Joseph W. Stehn
Joe Stehn was a leader during a pivotal point in our Community’s history, the formation and infancy of the Cooperative. However, his pedigree in the community reaches back to his childhood. Joe rose to the rank of Major in the United States Army, was married in 1943 to Diane Decker with whom he had two children, Kenneth and Theresa, returned home to earn an Engineering degree at Manhattan College and established a home in Roxbury. He was elected the Mayor of Roxbury in 1950, and was instrumental in the construction of the Mayor’s Clubhouse. Joe Stehn’s convivial life in Roxbury dramatically changed in 1960. Along with Ruth Clarke, the Joint Action Committee of which he was a leading member, and early members of what became the Cooperative’s first Board of Directors, Joe Stehn had to navigate our landlord’s attempt to sell the property out from under us and the interest in building a “luxury city within a city”. This required a delicate combination of toughness and diplomacy as negotiations ensued with the Urban Development Corporation and the Rockaway Point Development Corporation through a perilous period when the likelihood that we would lose our homes was very real.

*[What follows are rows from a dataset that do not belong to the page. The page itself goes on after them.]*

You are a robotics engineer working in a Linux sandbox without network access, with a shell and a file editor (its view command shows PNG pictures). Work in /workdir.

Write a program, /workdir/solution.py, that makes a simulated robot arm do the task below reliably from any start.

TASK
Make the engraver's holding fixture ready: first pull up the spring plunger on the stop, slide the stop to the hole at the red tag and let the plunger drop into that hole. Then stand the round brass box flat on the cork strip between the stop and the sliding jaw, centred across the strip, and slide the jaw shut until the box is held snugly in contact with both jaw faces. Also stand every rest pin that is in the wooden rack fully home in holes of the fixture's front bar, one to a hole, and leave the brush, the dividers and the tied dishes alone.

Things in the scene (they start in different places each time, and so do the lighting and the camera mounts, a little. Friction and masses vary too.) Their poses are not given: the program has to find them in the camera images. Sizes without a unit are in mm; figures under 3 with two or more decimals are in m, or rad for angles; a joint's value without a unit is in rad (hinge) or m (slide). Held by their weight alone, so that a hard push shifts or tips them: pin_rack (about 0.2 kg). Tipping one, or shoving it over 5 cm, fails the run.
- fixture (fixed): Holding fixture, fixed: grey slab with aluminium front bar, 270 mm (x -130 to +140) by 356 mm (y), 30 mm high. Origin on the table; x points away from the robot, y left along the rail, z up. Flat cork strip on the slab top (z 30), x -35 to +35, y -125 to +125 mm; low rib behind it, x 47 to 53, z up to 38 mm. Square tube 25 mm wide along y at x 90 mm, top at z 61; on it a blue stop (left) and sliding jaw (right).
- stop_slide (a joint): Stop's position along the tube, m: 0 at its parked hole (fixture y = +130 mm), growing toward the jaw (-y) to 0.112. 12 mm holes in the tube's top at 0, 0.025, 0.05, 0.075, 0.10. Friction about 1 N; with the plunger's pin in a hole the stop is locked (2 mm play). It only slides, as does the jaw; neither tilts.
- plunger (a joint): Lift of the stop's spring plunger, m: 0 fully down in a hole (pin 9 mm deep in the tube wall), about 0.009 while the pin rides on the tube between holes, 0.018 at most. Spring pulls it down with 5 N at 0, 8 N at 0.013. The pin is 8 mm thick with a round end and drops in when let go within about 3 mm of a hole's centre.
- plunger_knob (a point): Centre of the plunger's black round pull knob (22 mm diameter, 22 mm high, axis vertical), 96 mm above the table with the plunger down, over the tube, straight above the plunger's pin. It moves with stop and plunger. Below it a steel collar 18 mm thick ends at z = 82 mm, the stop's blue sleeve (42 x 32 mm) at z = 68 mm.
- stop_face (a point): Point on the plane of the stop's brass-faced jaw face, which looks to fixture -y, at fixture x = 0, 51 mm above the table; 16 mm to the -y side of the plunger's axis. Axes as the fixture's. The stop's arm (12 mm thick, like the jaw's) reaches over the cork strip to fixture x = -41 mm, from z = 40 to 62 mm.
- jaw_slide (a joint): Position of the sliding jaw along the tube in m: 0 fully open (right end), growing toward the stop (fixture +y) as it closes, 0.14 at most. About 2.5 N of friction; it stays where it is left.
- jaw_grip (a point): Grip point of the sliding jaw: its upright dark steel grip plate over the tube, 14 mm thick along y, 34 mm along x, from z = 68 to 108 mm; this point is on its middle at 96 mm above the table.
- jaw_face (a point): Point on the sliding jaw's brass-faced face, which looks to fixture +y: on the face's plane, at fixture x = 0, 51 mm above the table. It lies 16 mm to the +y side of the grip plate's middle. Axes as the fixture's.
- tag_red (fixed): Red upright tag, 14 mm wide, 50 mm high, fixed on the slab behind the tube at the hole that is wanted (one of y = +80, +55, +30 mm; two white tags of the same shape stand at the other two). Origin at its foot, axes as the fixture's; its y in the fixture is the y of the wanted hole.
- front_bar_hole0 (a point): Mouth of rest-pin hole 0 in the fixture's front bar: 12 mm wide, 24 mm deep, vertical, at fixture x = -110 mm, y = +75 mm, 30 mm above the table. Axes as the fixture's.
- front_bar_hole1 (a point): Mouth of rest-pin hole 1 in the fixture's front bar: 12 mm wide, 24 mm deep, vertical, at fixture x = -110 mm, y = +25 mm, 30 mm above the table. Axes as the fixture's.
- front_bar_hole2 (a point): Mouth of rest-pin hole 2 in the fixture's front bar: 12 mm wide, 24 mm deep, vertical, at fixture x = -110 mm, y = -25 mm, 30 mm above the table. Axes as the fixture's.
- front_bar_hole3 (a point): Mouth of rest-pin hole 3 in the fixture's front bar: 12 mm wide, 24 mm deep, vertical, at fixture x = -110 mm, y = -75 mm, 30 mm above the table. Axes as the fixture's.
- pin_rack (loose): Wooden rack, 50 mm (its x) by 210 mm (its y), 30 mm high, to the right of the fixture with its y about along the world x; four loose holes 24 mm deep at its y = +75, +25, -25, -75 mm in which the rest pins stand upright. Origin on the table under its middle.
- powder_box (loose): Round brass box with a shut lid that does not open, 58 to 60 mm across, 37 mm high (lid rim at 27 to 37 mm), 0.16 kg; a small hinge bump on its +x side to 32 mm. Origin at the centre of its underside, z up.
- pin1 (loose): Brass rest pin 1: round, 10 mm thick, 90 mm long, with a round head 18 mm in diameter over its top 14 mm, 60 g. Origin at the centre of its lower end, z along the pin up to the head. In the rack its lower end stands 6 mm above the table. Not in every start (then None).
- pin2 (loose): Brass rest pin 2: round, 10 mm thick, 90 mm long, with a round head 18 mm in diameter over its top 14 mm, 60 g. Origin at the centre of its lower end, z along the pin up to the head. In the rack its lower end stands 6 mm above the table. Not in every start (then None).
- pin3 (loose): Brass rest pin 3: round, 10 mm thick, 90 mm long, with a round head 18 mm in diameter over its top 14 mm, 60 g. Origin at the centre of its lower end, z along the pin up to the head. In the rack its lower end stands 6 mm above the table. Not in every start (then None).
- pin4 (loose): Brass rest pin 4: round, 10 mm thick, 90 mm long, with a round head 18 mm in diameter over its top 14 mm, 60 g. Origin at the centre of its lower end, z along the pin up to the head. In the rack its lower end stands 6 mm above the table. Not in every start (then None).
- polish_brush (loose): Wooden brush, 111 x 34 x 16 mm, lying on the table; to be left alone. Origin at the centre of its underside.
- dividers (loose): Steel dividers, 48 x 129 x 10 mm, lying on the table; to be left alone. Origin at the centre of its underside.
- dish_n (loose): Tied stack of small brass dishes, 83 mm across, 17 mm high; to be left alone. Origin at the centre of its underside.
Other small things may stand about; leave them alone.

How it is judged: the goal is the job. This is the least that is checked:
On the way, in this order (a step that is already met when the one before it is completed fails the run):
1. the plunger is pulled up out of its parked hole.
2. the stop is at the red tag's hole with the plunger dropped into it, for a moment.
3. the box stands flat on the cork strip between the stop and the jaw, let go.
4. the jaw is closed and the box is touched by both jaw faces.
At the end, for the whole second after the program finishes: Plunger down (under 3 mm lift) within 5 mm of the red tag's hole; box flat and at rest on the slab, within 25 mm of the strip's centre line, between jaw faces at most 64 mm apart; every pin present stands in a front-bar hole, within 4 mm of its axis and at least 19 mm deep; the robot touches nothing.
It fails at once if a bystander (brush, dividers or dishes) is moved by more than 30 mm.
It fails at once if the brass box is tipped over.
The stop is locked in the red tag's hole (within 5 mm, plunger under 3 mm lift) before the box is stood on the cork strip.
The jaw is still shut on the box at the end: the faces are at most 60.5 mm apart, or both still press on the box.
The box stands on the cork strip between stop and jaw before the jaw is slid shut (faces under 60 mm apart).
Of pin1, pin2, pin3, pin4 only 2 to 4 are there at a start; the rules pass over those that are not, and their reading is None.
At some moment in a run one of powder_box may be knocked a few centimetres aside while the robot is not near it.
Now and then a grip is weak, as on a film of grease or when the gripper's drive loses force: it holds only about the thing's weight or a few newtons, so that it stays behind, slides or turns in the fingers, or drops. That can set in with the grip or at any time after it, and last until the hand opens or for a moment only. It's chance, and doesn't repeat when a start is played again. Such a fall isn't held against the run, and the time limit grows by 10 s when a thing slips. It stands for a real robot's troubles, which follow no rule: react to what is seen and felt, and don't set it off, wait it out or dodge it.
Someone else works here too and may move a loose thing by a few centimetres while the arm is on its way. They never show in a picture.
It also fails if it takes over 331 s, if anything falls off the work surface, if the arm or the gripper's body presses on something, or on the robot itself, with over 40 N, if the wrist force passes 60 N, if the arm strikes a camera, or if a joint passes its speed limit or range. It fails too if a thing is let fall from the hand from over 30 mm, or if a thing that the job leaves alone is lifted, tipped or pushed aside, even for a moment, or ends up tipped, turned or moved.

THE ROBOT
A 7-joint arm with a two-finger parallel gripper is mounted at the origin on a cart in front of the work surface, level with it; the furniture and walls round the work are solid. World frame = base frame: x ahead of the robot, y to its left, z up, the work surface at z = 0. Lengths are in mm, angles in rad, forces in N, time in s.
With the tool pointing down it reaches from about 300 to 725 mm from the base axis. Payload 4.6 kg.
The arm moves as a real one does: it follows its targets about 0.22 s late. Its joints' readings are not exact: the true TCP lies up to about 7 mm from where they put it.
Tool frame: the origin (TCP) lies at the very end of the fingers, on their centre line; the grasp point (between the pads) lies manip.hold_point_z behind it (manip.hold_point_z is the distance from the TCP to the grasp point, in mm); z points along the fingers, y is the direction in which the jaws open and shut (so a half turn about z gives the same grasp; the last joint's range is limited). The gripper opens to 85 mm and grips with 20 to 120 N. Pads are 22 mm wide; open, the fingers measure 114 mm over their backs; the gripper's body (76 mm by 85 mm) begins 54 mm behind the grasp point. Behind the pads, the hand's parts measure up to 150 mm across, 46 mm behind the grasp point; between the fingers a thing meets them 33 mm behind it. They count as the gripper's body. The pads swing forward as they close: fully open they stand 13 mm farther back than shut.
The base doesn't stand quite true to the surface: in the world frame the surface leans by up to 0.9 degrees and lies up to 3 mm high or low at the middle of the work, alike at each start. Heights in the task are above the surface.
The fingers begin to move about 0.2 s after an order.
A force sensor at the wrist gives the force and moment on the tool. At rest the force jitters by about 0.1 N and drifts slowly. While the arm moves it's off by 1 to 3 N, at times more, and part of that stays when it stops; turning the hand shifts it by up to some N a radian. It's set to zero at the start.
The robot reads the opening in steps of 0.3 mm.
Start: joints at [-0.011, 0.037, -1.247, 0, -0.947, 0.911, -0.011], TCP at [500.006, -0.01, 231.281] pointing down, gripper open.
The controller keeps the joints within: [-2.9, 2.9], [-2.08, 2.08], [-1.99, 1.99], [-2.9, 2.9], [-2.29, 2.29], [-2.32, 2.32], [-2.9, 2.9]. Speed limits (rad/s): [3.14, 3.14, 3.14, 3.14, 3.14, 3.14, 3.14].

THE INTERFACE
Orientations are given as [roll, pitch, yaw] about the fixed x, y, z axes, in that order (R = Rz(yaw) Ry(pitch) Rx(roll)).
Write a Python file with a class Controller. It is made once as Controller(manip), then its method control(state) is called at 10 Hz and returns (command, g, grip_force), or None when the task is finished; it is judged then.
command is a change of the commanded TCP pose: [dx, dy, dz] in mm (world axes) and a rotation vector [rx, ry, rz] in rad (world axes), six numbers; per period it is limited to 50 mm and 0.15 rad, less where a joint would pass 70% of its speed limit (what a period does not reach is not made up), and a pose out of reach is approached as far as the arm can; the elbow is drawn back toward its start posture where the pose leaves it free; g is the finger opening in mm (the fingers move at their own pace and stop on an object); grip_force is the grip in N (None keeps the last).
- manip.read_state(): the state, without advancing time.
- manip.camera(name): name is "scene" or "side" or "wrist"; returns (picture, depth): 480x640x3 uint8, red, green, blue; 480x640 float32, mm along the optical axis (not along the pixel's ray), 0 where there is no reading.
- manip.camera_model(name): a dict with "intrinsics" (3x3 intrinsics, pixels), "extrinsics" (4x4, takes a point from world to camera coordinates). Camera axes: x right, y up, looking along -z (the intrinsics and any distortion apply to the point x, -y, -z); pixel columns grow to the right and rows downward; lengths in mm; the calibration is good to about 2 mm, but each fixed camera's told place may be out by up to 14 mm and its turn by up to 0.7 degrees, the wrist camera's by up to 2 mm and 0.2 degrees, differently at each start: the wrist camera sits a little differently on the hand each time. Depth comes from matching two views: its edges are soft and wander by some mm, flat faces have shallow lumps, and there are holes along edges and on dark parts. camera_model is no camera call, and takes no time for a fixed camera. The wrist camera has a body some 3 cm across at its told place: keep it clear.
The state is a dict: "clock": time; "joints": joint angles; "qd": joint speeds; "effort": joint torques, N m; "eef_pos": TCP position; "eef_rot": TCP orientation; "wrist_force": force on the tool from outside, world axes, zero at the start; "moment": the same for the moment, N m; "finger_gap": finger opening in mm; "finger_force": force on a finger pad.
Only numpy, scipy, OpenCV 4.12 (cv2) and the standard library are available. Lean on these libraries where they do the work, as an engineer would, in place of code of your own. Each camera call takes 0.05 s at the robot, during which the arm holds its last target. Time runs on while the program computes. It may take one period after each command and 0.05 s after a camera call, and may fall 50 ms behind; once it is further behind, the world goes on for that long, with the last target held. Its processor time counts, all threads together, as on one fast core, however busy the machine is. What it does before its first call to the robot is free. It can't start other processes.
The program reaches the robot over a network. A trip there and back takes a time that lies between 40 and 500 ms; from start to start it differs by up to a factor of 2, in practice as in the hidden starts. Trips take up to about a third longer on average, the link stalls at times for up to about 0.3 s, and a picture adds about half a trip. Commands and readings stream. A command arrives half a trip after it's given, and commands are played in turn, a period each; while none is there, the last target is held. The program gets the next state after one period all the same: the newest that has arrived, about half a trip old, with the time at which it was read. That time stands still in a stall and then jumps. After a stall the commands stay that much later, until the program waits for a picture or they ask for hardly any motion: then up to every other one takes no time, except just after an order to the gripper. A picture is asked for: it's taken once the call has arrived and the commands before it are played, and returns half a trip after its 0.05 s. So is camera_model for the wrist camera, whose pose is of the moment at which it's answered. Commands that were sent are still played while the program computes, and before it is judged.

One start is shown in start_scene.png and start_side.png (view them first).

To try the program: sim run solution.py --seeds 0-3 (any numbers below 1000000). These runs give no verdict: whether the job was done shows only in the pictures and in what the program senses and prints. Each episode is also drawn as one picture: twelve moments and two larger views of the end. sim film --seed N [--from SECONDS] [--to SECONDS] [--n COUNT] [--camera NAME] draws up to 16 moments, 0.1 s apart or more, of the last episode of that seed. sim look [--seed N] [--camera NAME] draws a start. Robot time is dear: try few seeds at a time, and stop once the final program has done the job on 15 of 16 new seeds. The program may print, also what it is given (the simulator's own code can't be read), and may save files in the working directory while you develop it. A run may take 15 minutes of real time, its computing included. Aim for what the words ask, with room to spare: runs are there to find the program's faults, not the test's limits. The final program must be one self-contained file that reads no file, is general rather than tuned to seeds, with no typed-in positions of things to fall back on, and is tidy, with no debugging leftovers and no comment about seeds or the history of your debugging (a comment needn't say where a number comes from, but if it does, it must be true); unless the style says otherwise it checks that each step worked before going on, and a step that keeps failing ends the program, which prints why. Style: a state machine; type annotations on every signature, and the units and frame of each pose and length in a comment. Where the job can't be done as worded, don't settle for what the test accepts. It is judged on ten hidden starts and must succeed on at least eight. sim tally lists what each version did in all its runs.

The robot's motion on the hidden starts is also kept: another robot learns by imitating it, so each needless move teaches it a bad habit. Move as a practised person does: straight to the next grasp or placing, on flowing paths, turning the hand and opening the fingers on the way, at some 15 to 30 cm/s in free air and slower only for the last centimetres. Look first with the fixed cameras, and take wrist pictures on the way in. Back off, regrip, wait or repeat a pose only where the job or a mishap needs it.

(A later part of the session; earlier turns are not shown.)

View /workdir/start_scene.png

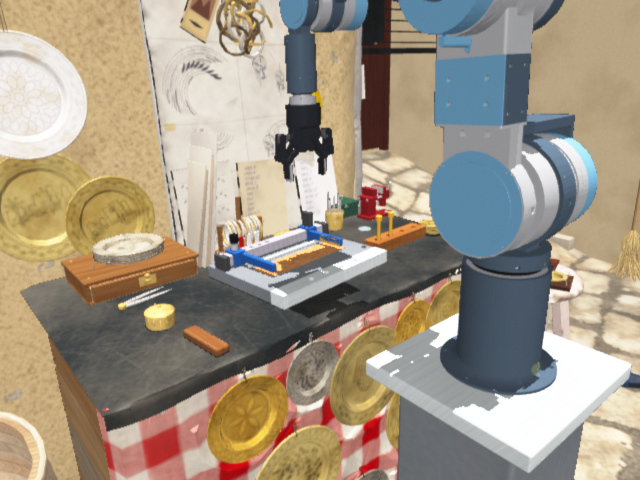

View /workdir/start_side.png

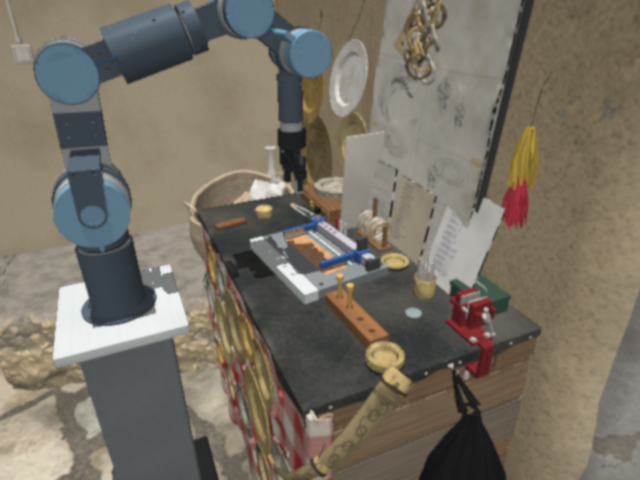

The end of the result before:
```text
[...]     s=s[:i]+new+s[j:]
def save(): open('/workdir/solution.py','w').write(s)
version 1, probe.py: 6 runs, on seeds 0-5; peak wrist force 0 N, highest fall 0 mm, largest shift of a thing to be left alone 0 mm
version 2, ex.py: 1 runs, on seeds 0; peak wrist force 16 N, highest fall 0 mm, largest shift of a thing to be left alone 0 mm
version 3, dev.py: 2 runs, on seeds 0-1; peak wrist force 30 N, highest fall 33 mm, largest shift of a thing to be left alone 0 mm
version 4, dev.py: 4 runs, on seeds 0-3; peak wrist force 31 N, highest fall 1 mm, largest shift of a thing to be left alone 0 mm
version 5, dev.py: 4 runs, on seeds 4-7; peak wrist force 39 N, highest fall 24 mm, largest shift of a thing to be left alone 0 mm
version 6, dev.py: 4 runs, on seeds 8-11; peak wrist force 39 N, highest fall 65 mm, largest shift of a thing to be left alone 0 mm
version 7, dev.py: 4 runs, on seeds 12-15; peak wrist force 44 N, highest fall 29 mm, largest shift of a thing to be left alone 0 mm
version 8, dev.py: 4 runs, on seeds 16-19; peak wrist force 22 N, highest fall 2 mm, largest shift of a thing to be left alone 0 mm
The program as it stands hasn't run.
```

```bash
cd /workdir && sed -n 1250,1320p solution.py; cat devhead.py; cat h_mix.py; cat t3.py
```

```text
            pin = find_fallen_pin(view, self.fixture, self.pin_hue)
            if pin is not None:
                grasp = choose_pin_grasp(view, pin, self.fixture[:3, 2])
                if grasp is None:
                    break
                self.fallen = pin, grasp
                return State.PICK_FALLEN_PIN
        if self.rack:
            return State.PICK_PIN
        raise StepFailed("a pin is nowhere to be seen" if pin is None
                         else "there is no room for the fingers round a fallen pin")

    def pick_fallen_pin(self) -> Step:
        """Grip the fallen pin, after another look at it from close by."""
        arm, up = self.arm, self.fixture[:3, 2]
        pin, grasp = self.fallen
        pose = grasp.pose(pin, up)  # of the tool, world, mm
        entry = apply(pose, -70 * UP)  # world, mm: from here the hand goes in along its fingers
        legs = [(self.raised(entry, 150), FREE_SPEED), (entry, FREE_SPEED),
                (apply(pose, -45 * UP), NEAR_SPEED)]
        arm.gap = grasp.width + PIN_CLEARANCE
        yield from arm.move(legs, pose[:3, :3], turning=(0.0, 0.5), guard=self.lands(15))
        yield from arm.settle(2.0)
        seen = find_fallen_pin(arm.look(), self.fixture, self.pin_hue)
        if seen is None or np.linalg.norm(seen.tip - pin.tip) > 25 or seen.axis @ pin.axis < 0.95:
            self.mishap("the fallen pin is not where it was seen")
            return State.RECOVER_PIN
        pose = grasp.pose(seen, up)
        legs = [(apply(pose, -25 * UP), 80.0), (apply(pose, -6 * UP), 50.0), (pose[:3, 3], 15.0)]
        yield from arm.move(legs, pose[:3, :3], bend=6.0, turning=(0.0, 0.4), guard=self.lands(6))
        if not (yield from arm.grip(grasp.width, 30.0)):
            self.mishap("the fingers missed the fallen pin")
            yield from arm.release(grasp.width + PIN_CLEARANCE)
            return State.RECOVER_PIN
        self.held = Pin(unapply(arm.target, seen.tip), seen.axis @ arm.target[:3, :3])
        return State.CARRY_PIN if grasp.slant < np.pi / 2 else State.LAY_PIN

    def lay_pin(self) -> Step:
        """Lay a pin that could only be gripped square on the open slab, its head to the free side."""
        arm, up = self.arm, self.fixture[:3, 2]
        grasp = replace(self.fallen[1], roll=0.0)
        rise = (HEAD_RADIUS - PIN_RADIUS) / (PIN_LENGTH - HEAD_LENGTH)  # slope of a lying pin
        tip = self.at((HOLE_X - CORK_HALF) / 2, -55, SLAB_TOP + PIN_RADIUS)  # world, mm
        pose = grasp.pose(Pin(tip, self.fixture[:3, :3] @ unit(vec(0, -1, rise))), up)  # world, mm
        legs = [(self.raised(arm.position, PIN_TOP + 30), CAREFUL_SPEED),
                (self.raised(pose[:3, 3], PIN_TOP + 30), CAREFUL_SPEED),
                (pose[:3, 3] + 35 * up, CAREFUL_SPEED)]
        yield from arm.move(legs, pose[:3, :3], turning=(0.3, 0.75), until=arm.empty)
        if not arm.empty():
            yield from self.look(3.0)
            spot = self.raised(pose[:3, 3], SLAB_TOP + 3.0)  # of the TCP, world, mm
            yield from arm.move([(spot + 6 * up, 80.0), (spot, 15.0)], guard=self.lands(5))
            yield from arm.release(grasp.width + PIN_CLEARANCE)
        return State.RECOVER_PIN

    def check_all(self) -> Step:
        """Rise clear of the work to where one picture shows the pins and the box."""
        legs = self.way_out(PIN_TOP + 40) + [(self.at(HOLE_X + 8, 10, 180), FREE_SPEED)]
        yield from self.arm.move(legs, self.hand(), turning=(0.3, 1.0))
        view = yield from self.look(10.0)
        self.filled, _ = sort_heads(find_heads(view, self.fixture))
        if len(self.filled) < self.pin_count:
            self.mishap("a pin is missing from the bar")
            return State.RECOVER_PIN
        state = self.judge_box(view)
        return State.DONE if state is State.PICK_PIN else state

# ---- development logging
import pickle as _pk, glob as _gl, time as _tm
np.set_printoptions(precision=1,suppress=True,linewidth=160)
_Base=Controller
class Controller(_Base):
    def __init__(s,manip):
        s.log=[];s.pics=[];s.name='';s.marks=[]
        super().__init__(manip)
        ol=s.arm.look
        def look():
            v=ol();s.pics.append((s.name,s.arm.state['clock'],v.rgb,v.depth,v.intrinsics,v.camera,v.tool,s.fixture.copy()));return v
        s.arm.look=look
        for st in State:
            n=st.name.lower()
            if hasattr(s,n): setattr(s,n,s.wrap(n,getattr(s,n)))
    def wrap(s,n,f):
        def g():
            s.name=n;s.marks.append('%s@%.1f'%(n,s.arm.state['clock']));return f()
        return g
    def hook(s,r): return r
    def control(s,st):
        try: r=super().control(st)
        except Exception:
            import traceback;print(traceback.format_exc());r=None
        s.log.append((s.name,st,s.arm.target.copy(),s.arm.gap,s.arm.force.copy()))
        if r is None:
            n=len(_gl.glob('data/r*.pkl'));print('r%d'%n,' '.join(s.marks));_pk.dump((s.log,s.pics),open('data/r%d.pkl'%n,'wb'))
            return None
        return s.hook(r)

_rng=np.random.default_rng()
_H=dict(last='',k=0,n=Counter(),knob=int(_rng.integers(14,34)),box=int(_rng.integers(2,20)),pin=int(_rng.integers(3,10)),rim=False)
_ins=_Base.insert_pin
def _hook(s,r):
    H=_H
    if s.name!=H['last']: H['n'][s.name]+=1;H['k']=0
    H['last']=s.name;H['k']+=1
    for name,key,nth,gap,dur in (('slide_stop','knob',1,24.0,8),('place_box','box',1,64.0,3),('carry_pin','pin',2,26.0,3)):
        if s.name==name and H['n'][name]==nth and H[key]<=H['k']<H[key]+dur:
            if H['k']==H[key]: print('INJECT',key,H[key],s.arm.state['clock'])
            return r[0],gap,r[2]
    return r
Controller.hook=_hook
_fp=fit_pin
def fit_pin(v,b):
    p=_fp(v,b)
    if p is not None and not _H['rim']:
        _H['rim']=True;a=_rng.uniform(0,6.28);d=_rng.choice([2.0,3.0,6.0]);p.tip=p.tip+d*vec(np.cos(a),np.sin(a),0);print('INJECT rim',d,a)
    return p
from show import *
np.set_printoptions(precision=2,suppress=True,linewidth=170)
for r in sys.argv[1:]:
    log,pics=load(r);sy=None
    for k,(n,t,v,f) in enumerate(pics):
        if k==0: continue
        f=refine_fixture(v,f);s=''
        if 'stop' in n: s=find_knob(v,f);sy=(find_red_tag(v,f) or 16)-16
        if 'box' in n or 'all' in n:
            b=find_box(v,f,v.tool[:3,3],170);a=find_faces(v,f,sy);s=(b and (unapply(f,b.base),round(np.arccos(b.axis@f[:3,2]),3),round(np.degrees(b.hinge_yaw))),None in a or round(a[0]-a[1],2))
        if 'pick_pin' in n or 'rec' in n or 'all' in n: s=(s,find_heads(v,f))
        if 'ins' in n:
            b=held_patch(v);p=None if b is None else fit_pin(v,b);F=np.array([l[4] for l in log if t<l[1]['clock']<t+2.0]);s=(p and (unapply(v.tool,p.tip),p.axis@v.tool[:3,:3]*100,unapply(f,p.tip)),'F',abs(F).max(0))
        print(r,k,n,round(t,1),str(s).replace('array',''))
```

Although the initial challenge was how to save our homes, the closely related challenge was what to do with the property should we succeed. Today, the formation of coops consisting of vertical structures is commonplace. Not only was it more unusual in 1960, but incorporating what in effect was a summer village spread over 500 acres between two coastlines was unprecedented. Yet, the financing was obtained, the community was incorporated as a residential cooperative and Joe Stehn was appointed in 1961 to be the Coop’s first General Manager. However, being a manager requires having an organization to manage. Joe Stehn had to create the organizational structure that in large part persists very successfully to this day. It took a strong, disciplined and focused leadership to rebirth our community as something new, to manage our finances, hire and maintain a workforce for a seasonal community, and to start the long process of evolving out of a cluster of summer bungalows into a more permanent community.
Seemingly moments after we incorporated Hurricane Donna flooded ashore in 1962, as was said with dismay at the time, the ocean met the bay. Meanwhile, the high-rise buildings went up on AIC property just outside the Gate, their hulking presence not only an eyesore but also an ever-present reminder that our way of life remained under constant threat. And in creating Gateway National Recreation Area in 1972, Congress wrote into the very legislative enactment the stated ambition of acquiring an adequate interest in our property.
The less dramatic but, nevertheless, critical needs of infrastructure also had to be addressed, and always on a tight budget today. For decades, the long-term needs of a summer bungalow colony under the prior landlord could be deferred or even ignored. Joe Stehn, in addition to all the daily operational responsibilities of a village manager, also had to oversee major transitions in infrastructure. Crumbly roads needed reinforcement and resurfacing, and new streets were laid out as new plots were sold and homes east of Reid Avenue were moved in. The primitive water had to be winterized and expanded, and hydrants had to be installed. Chronically splintering wooden walkways were replaced by concrete. Old structures were removed, new parking lots were built. Joe Stehn also oversaw the development of the new shopping center which opened in 1967 and continues to serve us these several decades later. New York City and Long Island can look to Robert Moses as the architect of their modern physical design, we had Joe Stehn.
In 1975, Joe, now widowed, married Jane Walsh. In 1985, he was appointed to Community Board 14 and was a director of Peninsula Hospital. He also became President of the Rockaway Chamber of Commerce. He was a member of the American Legion, Veterans of Foreign Wars, the Rockaway Development and Revitalization Corporation, the Catholic Club, and a continuing member of the Mayor’s Club of Roxbury.
On July 19, 1986, Joe Stehn retired from the position of our General Manager after 25 years of service. He died on November 24, 1987. In the final analysis, Joe Stehn’s tenure was one where we as a community constantly moved forward, always improving, deepening our roots, solidifying our finances, and, as evidenced by our recovery from Hurricane Sandy, the result is that Breezy Point is here to stay. By honoring Joseph W. Stehn at this 2018 Hall of Fame Dinner, the Breezy Point Historical Society is recognizing his seminal role in creating our corporate government and the physical community that is our home today.